Весь тот год я провел с теоретическими трудами великого Казимира. Его «Бог не окинут» произвел на меня ошеломляющее впечатление и совершил полный переворот в моем творчестве. Это я понял так: дело не в передаче чувств, не в отображении мира, а в абстрагированной абсолютизации явлений мира через человека-поэта; абсолютизации в виде движущихся масс энергии. Слова призваны создавать эти незримо-чувствующиеся заряды по законам Вселенским. Имея в виду их неземную крупность, не по-человечески организующиеся масштабы, а не эталонные меры-строфы старой поэзии. Кстати, такой подход к звуковым массам я всё более чувствую в музыке Бетховена, творчеством которого неотступно занимаюсь последние десять лет — разумеется, не как музыкант, а по некоему своему структурно-поэтологическому методу.

Добавлю к сказанному о Малевиче. Именно через него единицы измерения поэтического материала для меня — не строки и не строфы, а отдельные равномерные монолиты того или иного количества слов, разнокалиберные блоки ритмических конструкций.

- Ни Малевич, ни упомянутый вами Хлебников, которые особо дороги вам, не принадлежат к так называемой «московской» или «петербургской» школе. Они, скорее, представители, если позволено будет так сказать, «третьего града» русской культуры. Как вам представляется идея такого треугольника: Москва — Петербург — «другая Россия»? В какой его части вы чувствуете себя наиболее удобно?

- «Другая Россия» — это и есть синтезирующая Россия. К этому тянулись и Гоголь, и Достоевский (особенно в «Братьях Карамазовых»), и Толстой. Малевич больше старался жить с русским самоощущением в подмосковной Немчиновке. Даже в Петрограде — Ленинграде он жил с чувством мощи русской иконы. Помните его слова: «Я понял, что в иконе — вообще вся русская жизнь»?

Сейчас у нас, на мой взгляд, все больше исчезает московско-петербургская культурная антиномия. Дело, по всей видимости, в том, что в нынешней России литературный и живописный урбанизм давно попросту не существует. В своем позднем развитии русская культура тяжело и надрывно пережила урбанистические тенденции. Этот ее яркий период кончился вместе с кубофутуризмом и вообще с революцией. Современные цивилизационно-конформистские тенденции бесперспективны. Можно — или хотелось бы — ожидать нового всеобщего синтеза «другой России». Побудительные силы для этого — историческое самосознание, вернее — самоосознание страны (если это еще вообще возможно в нынешнем хаосе и распаде), равноправное отношение к природе (а надлежало бы ему быть — и сыновним!), введение в общую культуру нового времени русского философского наследия начала века. К счастью, сейчас у нас стали делаться кое-какие шаги в эту сторону…

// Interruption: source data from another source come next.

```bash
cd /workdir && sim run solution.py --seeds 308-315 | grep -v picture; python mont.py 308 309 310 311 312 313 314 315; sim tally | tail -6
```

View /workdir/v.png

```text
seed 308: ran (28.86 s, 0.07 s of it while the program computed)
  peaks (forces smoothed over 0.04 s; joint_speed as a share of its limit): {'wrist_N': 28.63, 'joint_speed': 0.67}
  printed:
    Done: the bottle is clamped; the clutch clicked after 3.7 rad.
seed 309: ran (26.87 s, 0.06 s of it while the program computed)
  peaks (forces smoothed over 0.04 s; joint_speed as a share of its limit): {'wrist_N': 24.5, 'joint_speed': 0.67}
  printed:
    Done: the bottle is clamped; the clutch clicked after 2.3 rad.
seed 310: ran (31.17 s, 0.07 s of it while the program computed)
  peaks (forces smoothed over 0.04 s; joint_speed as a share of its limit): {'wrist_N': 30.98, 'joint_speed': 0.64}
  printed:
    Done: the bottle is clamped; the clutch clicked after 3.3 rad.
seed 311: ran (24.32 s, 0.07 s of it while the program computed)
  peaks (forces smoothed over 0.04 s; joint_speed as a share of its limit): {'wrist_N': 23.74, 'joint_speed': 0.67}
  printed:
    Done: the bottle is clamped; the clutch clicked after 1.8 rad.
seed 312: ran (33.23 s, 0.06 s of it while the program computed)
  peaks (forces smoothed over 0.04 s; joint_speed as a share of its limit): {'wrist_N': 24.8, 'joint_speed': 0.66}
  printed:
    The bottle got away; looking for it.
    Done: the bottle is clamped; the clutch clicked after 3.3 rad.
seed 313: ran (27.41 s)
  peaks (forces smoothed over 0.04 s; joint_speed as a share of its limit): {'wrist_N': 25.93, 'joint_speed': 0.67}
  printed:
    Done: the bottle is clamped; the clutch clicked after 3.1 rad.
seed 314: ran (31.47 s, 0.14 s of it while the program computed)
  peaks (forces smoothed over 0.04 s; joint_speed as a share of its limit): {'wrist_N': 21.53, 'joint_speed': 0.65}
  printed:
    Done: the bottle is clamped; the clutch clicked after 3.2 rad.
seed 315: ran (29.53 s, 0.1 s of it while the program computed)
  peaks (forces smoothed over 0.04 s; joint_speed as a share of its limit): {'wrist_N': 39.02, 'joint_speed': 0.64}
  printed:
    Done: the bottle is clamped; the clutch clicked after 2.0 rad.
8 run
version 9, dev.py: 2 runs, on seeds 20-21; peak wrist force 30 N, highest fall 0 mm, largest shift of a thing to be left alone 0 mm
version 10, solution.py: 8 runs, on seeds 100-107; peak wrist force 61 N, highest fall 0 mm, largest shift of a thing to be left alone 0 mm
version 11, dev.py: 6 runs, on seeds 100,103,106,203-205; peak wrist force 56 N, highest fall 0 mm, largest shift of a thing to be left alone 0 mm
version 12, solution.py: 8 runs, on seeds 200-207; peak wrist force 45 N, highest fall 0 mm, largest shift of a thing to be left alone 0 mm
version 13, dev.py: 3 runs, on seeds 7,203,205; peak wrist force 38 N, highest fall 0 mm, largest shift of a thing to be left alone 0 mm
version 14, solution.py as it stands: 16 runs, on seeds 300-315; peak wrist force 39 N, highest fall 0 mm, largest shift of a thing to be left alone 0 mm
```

Утопичность в сказанном, видимо, очевидна, если говорить о некоем общем движении. Но стремления отдельных личностей в этом направлении не могут пропасть даром. Я лично всегда чувствовал себя именно в той синтезирующей России, видя в этом особый свой долг как человек нерусского происхождения. В последнее время, в силу такой направленности, меня больше всего интересует Лесков, напоминая о давнем и долгом моем внимании к святоотеческой литературе, чтение которой особо сопровождало меня во время работы над поэтическим циклом «Поле — Россия»2.

— Можете ли вы что-то сказать об иерархии духовных ценностей в своем мироощущении поэта и человека?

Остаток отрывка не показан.